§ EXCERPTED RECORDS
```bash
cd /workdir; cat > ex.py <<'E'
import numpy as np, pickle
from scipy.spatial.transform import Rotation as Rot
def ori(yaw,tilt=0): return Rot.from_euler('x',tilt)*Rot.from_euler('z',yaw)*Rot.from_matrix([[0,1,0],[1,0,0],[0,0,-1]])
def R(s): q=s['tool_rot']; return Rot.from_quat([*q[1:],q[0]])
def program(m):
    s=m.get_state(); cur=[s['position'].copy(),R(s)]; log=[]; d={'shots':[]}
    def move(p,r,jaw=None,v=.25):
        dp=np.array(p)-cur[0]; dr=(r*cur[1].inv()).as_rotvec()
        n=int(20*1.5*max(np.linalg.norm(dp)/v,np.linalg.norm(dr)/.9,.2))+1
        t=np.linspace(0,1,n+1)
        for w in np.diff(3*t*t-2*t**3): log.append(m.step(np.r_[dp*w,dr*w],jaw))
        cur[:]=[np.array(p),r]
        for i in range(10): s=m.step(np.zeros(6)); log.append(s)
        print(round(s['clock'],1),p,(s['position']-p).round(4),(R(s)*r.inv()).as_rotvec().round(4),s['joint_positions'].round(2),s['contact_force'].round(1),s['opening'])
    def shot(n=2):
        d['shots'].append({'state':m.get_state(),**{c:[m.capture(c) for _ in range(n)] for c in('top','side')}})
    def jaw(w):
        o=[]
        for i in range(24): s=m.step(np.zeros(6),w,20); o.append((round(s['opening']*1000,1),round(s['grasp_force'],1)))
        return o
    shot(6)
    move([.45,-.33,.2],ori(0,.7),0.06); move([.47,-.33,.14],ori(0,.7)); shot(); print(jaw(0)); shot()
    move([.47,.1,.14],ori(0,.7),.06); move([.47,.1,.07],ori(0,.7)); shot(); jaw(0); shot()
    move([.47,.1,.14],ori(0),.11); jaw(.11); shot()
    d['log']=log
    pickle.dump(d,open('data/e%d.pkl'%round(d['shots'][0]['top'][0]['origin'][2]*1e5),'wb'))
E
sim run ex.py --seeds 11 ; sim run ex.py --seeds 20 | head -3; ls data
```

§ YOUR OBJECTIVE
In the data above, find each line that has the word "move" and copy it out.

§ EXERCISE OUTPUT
    def move(p,r,jaw=None,v=.25):
    move([.45,-.33,.2],ori(0,.7),0.06); move([.47,-.33,.14],ori(0,.7)); shot(); print(jaw(0)); shot()
    move([.47,.1,.14],ori(0,.7),.06); move([.47,.1,.07],ori(0,.7)); shot(); jaw(0); shot()
    move([.47,.1,.14],ori(0),.11); jaw(.11); shot()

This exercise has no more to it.